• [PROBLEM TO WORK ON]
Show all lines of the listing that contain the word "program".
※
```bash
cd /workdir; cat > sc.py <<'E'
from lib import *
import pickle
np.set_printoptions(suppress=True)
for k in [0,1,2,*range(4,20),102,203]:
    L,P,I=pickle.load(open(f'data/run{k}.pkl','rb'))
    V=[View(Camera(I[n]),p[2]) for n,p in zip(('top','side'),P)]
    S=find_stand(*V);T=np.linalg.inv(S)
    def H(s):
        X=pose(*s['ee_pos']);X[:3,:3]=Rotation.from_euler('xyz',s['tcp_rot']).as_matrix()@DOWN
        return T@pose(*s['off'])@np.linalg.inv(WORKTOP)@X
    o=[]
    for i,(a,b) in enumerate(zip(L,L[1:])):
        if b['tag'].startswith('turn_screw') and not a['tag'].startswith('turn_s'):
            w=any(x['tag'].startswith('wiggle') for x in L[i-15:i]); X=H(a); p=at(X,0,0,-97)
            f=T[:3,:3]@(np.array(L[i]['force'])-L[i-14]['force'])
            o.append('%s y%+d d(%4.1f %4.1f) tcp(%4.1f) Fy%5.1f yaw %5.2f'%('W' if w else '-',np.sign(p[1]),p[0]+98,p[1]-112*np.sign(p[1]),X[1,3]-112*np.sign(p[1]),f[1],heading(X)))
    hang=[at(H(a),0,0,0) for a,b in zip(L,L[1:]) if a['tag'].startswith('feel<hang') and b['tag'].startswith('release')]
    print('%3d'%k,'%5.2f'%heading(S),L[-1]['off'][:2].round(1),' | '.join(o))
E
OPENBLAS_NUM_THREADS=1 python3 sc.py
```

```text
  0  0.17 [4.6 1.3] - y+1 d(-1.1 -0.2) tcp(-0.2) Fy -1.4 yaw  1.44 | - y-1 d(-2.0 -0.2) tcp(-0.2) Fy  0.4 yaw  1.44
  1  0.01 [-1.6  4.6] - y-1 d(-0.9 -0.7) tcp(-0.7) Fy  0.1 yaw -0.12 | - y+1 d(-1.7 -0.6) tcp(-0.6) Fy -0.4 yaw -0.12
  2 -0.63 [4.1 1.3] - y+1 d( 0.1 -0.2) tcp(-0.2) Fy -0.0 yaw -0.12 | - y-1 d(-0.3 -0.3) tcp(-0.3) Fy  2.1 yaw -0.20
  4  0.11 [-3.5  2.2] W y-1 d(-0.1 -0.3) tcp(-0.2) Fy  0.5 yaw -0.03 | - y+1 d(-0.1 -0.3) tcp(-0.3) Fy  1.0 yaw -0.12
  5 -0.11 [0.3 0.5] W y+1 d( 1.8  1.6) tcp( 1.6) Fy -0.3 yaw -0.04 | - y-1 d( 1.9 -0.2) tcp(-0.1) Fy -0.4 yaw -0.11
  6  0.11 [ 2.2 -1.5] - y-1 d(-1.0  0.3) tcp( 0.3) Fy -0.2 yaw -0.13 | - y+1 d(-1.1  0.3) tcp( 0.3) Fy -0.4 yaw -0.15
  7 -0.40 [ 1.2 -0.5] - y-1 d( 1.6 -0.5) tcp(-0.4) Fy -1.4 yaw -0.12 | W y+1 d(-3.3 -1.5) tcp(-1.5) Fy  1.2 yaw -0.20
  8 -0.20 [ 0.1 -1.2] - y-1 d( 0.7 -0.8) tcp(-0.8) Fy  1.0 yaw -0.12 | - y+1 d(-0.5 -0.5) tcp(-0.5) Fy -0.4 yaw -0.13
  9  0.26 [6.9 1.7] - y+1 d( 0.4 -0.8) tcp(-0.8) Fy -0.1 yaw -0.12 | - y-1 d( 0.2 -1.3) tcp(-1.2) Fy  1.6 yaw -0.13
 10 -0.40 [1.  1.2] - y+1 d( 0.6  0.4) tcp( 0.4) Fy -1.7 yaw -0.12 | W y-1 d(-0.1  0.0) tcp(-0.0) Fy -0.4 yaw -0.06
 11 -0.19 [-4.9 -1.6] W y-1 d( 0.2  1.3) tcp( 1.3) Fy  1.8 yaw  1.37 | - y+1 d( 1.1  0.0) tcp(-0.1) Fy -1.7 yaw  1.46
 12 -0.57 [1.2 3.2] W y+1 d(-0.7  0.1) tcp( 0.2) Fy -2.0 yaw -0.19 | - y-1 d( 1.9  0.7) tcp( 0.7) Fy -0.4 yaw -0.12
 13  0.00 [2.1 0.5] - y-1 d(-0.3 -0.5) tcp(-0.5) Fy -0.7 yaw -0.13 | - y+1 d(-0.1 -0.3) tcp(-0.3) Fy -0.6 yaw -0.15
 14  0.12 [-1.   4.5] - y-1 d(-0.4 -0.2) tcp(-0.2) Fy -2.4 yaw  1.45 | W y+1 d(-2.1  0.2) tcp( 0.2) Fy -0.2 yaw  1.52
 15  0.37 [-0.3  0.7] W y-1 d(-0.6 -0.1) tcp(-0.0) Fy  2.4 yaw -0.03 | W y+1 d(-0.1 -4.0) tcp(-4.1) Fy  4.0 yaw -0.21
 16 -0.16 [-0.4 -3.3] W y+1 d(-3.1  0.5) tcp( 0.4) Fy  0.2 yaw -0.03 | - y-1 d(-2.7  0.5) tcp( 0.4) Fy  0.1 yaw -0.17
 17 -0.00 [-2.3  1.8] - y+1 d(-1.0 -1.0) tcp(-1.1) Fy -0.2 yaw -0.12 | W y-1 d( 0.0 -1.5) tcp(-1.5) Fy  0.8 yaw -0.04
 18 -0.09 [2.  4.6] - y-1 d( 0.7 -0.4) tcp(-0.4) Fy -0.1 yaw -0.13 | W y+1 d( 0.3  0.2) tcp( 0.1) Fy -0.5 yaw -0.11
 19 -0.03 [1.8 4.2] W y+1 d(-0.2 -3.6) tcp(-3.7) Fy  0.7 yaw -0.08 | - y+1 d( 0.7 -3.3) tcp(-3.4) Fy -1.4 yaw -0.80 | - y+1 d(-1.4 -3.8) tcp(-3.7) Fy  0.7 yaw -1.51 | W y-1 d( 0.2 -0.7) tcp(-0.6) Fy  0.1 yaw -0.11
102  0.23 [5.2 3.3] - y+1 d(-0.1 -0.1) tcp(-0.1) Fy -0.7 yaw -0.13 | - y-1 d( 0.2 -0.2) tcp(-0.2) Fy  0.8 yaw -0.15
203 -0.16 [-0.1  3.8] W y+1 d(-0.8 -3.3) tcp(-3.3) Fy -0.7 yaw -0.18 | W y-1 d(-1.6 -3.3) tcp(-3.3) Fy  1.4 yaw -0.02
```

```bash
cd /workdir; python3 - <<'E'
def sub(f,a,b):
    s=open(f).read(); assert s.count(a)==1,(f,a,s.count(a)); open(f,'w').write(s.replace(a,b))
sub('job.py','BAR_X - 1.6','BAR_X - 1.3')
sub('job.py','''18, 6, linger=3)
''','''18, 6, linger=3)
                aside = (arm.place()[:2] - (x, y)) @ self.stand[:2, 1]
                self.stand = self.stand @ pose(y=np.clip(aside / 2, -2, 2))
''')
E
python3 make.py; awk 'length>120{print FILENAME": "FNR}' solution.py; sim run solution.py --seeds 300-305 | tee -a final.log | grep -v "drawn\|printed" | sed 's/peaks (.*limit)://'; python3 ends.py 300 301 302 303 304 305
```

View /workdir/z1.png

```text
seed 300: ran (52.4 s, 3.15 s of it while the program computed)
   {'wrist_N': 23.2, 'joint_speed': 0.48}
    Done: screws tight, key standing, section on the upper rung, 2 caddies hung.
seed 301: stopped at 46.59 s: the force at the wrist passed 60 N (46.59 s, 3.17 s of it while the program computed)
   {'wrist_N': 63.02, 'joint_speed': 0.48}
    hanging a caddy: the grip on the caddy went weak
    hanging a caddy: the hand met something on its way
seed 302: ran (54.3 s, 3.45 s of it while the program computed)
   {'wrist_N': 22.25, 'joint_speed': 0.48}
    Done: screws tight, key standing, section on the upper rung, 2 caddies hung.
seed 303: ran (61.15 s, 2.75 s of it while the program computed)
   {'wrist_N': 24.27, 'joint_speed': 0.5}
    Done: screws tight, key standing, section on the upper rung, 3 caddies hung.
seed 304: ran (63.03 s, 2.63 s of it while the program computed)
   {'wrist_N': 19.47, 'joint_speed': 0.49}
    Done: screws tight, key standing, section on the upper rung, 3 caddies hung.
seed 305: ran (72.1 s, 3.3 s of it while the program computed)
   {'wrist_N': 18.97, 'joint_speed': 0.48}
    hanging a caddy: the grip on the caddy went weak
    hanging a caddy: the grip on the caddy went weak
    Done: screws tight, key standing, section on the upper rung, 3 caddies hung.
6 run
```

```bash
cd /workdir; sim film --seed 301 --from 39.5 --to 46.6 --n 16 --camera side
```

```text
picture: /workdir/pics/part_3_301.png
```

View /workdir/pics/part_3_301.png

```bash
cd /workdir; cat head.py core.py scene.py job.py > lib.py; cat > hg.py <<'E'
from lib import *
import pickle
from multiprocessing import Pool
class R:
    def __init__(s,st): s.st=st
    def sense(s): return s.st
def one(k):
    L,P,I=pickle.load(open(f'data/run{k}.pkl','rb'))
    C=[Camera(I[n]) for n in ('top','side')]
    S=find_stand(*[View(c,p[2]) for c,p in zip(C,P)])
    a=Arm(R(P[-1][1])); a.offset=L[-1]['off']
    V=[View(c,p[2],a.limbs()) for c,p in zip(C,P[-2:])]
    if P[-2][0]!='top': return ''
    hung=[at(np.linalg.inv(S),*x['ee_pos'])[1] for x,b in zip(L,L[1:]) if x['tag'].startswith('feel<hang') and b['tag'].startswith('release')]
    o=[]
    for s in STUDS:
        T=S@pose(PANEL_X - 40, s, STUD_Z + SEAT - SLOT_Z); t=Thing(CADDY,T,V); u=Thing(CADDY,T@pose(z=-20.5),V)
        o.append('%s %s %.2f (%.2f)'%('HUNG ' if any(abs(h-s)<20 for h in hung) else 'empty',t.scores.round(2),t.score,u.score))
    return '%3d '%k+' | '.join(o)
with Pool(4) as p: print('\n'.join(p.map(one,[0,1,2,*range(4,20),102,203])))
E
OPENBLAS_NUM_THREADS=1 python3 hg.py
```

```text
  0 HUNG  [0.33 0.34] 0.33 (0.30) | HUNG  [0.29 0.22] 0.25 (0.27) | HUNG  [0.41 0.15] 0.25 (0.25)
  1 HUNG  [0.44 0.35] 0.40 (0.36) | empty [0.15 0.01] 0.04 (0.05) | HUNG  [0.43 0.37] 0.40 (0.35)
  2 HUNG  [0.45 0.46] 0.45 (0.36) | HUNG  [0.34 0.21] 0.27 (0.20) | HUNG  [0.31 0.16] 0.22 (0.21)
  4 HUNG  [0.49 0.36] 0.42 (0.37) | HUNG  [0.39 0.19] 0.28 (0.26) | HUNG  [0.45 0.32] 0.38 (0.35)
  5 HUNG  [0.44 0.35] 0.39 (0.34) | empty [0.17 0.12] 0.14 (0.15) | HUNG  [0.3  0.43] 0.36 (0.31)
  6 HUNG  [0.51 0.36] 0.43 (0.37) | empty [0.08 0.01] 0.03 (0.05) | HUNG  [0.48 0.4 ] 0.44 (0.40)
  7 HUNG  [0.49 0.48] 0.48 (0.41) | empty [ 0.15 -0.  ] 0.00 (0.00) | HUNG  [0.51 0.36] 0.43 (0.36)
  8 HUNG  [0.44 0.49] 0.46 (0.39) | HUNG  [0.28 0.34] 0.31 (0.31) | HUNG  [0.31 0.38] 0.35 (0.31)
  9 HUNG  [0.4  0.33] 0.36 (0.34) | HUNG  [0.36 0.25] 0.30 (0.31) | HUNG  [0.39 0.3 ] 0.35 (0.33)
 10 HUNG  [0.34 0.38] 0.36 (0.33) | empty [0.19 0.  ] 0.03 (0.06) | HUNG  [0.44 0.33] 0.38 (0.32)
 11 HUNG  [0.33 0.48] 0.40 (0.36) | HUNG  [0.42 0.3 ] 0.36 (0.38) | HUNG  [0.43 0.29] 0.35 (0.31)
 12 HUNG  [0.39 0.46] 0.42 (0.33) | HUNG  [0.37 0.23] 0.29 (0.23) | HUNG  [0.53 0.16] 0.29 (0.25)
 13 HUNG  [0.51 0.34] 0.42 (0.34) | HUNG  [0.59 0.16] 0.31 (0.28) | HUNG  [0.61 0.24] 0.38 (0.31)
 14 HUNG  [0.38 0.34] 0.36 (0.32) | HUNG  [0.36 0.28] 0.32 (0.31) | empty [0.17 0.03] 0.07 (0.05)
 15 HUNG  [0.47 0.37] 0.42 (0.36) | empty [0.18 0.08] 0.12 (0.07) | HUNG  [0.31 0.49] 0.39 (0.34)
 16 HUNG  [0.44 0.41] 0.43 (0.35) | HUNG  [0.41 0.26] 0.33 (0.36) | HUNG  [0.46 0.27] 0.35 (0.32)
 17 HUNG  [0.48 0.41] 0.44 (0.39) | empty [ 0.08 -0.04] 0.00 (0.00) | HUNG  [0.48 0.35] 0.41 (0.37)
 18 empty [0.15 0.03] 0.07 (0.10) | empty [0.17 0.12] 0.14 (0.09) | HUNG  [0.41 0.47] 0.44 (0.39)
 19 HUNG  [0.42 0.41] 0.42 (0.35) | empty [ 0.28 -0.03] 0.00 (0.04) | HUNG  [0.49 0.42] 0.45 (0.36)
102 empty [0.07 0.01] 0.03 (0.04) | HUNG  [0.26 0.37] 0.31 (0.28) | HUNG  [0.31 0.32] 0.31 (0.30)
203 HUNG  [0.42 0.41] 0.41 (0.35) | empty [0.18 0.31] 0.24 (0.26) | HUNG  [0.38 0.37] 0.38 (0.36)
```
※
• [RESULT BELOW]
seed 300: ran (52.4 s, 3.15 s of it while the program computed)
seed 301: stopped at 46.59 s: the force at the wrist passed 60 N (46.59 s, 3.17 s of it while the program computed)
seed 302: ran (54.3 s, 3.45 s of it while the program computed)
seed 303: ran (61.15 s, 2.75 s of it while the program computed)
seed 304: ran (63.03 s, 2.63 s of it while the program computed)
seed 305: ran (72.1 s, 3.3 s of it while the program computed)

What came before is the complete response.